European Journal of Health Law   11 (1) 87-92

March 2004

http://www.ingentaconnect.com/content/mnp/ejhl/2004/00000011/00000001/art00011

This article summarises the underlying rational and provisions of a report on genetic databases prepared for the European Partnership on Patients’ Rights and Citizens’ Empowerment, a network of the World Health Organisation Regional Office for Europe. The Working Group that prepared the report consisted of Fons Dekkers,1 Alastair Kent,2 Graeme Laurie (Convener),3 and Carmel Shalev.4 The report is available at: http://www.law.ed.ac.uk/ahrb/publications/online/whofinal report.pdf.

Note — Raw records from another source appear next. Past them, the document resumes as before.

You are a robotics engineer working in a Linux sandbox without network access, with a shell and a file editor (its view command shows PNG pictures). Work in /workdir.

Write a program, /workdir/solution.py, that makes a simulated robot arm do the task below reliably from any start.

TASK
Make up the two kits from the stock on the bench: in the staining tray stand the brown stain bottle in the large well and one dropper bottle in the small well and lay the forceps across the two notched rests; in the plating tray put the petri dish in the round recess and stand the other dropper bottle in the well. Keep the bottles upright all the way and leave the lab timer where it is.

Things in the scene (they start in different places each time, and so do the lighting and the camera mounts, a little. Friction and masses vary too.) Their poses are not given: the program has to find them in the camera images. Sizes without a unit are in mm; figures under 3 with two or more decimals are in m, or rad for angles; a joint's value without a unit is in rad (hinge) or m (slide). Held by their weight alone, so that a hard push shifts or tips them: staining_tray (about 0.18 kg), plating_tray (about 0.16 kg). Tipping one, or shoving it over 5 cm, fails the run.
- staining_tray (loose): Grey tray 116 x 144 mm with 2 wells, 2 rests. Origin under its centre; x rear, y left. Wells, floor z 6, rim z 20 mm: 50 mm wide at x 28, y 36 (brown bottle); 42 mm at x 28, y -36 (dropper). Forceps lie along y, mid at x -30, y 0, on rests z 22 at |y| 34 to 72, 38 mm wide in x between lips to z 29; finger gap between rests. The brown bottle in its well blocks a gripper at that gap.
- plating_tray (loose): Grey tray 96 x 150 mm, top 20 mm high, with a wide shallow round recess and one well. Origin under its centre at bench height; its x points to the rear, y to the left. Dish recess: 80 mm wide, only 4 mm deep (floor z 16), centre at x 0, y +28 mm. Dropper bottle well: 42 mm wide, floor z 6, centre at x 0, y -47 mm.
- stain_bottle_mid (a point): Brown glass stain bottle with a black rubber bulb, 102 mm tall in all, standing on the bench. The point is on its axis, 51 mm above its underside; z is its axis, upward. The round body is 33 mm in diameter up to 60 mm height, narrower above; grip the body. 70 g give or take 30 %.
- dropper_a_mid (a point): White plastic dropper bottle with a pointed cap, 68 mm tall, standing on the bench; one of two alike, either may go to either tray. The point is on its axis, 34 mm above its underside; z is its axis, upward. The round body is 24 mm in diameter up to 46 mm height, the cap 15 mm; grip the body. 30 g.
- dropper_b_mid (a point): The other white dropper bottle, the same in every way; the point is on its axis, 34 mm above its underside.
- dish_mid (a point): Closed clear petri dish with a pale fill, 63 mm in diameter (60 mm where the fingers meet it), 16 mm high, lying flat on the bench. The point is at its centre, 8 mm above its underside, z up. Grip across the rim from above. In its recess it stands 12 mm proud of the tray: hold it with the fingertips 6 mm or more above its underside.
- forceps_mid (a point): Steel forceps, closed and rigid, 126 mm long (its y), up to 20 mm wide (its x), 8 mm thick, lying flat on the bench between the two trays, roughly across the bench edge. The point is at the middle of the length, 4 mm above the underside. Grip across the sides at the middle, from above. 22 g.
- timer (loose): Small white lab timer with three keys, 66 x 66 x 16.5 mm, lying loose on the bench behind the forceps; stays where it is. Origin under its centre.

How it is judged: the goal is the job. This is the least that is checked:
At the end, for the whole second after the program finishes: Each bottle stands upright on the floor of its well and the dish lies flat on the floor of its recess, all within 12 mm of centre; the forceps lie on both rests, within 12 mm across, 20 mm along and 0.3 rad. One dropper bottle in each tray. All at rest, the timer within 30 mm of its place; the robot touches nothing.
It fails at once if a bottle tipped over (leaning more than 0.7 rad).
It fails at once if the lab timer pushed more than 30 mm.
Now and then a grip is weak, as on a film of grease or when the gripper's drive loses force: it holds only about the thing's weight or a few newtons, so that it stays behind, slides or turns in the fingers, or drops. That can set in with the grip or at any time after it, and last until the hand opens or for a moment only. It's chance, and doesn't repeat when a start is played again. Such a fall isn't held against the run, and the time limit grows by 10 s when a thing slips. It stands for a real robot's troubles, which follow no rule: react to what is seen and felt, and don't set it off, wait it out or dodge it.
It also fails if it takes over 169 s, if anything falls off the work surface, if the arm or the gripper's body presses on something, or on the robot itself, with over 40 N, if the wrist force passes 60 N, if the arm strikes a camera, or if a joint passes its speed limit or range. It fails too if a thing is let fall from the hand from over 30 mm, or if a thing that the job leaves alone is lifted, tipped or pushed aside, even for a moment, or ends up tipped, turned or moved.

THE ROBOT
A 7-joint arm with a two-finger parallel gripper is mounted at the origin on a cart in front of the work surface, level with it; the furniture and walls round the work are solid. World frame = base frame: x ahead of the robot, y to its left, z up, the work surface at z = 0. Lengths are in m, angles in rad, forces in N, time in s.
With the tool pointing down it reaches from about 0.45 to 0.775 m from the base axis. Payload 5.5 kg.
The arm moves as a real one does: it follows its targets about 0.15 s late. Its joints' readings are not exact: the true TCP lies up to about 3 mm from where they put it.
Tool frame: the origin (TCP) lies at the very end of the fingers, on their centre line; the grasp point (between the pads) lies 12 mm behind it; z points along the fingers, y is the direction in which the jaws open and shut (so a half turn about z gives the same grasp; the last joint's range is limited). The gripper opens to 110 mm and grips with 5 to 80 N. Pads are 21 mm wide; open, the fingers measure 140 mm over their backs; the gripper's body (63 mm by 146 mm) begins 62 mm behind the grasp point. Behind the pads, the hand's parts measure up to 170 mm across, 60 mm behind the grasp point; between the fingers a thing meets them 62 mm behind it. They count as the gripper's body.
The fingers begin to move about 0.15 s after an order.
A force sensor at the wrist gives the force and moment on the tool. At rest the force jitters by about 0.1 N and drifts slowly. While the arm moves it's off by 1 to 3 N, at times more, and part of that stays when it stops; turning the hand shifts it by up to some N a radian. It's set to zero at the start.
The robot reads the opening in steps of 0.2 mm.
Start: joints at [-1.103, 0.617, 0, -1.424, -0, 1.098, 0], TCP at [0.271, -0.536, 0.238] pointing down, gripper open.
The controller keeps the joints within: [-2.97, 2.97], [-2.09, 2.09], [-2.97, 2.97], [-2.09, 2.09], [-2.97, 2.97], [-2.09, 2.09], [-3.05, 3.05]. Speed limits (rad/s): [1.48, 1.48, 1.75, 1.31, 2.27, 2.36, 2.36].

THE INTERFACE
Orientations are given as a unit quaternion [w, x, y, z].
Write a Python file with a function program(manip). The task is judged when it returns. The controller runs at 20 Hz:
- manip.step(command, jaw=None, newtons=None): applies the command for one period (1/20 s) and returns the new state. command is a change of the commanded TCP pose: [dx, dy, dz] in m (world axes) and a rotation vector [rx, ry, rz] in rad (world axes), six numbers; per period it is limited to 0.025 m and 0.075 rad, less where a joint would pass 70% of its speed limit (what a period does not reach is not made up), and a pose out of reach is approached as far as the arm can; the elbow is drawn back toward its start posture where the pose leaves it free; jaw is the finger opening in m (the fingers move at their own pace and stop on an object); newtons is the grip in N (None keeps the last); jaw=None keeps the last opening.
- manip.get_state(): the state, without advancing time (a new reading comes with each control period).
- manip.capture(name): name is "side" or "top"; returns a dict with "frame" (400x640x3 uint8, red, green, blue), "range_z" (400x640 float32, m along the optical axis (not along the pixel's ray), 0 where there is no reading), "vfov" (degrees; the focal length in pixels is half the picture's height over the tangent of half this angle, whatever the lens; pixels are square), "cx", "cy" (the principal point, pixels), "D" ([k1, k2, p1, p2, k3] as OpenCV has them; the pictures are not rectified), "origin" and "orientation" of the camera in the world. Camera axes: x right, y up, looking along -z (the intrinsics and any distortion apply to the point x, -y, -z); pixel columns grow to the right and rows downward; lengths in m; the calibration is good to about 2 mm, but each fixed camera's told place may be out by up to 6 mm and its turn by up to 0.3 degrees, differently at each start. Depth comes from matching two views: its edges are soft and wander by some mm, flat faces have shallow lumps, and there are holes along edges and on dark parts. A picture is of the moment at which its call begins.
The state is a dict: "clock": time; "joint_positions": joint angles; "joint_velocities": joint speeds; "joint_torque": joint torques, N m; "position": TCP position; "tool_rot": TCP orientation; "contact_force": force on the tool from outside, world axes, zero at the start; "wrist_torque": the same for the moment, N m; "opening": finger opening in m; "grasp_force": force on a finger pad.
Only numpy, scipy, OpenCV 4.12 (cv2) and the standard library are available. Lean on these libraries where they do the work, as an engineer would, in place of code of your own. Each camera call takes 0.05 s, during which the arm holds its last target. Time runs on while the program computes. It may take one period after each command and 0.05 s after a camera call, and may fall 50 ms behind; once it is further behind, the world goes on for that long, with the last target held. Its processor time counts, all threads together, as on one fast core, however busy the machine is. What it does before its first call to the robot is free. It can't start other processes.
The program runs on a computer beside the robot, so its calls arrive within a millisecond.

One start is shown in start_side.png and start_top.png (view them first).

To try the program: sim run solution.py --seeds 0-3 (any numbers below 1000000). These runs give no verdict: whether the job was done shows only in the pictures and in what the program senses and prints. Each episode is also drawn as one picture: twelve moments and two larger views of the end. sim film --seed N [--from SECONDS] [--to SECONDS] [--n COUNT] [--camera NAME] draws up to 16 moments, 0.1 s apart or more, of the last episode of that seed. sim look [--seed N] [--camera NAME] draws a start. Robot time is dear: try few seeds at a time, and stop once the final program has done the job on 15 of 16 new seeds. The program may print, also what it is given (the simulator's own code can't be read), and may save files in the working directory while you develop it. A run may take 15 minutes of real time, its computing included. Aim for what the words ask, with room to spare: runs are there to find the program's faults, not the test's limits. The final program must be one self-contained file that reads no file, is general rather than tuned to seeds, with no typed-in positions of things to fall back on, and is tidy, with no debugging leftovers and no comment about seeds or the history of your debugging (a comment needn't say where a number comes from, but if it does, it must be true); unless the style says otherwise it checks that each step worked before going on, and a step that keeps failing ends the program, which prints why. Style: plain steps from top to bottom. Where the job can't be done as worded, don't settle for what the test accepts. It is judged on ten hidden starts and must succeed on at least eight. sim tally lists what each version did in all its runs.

The recommendations of the report are set against the existing international human rights framework, from which the following guiding values are extracted:
- The pursuit of human well-being
- The quality of human dignity, including the principle of non-discrimination
- The principle of respect for persons, including the imperatives of beneficence, non-maleficence, and respect for individual autonomy.

The report examines the ethical, social and legal issues that surround the creation and operation of databases containing human genetic material. It is important to note, however, that genetic influences rarely determine an individual’s health status, and they never determine what it means to be an individual. It is, therefore, imperative that we do not place too much emphasis on genetics in discussing the human condition. We are, each of us, more than the sum of our genetic component
parts.

Moreover, we cannot easily distinguish between genetic information and medical information more generally; it is important therefore also to set any analysis of genetic databases in the wider context of health databases. This is not to deny, however, that certain elements of certain forms of genetic information throw up particular problems. Monogenic disorders are a clear example because of the relatively high predictability of disease in relatives. In such circumstances, the argument can be put that the information belongs to the family and not simply to the individual who has been tested. If this is accepted, however, it raises the problem of how to resolve conflicts over use or non-use of the information.

The recognition of the familial, and at times communal, quality of many forms of genetic information led to the conclusion that rigid adherence to an individualistic, autonomy-driven perspective would not be appropriate for the tenor of the report. The role of the public interest came in for close scrutiny in tandem with the examination of individual rights. In most circumstances, therefore, a balance of legitimate interests was sought.